Suer has taken photographs of historical places and buildings, especially in the cities of Diyarbakir, Mardin, Van and Hasankeyf. He joined a project taking photos of famous Kurdish politicians and artists. His works are related to culture and history and also include works of art. Suer also takes photos of festivals and presentations.

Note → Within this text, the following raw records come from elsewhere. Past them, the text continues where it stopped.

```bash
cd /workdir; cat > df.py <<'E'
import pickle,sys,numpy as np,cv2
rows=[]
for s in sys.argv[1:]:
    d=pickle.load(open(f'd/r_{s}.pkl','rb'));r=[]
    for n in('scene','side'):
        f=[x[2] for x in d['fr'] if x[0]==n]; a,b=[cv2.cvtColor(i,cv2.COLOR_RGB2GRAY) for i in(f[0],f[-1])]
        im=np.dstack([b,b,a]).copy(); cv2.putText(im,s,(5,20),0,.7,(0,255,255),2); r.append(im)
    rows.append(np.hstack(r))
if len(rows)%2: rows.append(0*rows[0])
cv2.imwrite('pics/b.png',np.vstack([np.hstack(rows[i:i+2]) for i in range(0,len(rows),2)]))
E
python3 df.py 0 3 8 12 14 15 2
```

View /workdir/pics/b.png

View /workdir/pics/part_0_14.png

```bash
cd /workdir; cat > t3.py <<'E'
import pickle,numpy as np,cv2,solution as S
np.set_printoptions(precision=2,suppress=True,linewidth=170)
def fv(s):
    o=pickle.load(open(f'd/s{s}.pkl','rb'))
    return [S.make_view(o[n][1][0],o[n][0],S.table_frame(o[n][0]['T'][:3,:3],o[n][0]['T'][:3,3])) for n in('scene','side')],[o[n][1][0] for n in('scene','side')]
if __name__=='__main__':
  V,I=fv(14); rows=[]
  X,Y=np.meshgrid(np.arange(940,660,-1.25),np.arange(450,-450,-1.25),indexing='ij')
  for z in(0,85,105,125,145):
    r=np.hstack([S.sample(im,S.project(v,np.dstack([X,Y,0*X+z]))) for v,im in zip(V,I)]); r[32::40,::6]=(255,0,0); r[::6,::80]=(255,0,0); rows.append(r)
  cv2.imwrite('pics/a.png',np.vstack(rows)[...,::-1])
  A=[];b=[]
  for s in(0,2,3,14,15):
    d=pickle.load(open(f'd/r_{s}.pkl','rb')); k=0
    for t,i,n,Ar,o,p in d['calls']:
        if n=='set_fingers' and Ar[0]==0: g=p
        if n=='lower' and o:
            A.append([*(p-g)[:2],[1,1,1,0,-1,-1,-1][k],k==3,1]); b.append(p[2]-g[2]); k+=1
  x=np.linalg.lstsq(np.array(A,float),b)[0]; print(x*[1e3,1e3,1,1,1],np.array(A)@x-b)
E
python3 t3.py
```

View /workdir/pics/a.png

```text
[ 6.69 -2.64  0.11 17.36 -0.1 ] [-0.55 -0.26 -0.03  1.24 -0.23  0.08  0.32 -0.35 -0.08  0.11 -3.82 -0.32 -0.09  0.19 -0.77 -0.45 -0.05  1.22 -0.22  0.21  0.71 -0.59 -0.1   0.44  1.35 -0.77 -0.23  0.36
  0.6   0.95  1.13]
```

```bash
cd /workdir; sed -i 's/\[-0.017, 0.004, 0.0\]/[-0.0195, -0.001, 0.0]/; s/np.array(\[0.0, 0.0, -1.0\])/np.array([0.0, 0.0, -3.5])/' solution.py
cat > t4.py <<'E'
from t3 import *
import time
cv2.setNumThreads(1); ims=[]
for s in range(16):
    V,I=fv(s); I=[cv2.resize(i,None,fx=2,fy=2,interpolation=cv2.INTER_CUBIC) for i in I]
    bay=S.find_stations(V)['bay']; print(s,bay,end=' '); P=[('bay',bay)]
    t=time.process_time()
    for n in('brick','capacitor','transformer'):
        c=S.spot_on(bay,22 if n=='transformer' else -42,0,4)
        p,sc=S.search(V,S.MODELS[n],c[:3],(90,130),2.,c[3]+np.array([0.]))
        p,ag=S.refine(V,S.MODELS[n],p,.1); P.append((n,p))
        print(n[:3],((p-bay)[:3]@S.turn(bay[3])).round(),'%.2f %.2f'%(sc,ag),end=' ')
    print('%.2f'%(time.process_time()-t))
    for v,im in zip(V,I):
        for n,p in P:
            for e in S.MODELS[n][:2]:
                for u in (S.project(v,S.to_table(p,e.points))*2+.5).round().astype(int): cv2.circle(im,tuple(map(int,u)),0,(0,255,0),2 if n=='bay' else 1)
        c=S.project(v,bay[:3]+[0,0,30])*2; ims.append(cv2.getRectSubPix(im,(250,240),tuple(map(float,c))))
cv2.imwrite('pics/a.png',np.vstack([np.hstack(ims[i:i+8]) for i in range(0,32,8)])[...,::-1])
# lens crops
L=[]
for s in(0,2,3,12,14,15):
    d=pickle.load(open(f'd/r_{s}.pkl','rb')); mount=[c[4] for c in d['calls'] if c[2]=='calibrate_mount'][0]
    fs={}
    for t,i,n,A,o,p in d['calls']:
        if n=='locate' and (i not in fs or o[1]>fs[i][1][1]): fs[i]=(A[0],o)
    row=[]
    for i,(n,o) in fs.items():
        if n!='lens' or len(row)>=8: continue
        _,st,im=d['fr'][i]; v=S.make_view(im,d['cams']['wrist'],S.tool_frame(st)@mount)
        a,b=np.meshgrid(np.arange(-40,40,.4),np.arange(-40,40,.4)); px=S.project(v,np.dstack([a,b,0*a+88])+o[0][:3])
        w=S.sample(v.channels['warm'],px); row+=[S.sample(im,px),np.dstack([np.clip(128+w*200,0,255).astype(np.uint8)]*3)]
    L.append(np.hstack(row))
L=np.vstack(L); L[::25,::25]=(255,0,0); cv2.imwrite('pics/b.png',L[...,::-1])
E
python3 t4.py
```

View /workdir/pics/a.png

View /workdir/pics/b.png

Suer has had twelve exhibitions in Turkey in cities of Diyarbakir, Batman an Viransehir, the region of Federal Kurdistan in Iraq in city of Sulaymaniyah, Duhok and Ranya; Belgium and the United States in Nashville.

== Recognition ==
In the mid-1990s, Suer started using his photography from journalism to promote historical monuments and cities, and turned to art photography after 2000. In 2017, he was recognized as a 'Photographic Artist' by the International Federation of Photographic Art, FIAP, and in 2018, he received the "Excellent Photographer" diploma from FIAP.

He has a total of 36 diplomas and certificates from many photography institutions from different countries. He won many awards, including gold medals, from international photography competitions.

The photographer was the Turkish representative of the Phoenix Photography Association in Bangladesh. He is also the Türkiye Honorary Advisor of PPI, the International Professional Association in Hong Kong. Four of his photos have been printed as postage stamps.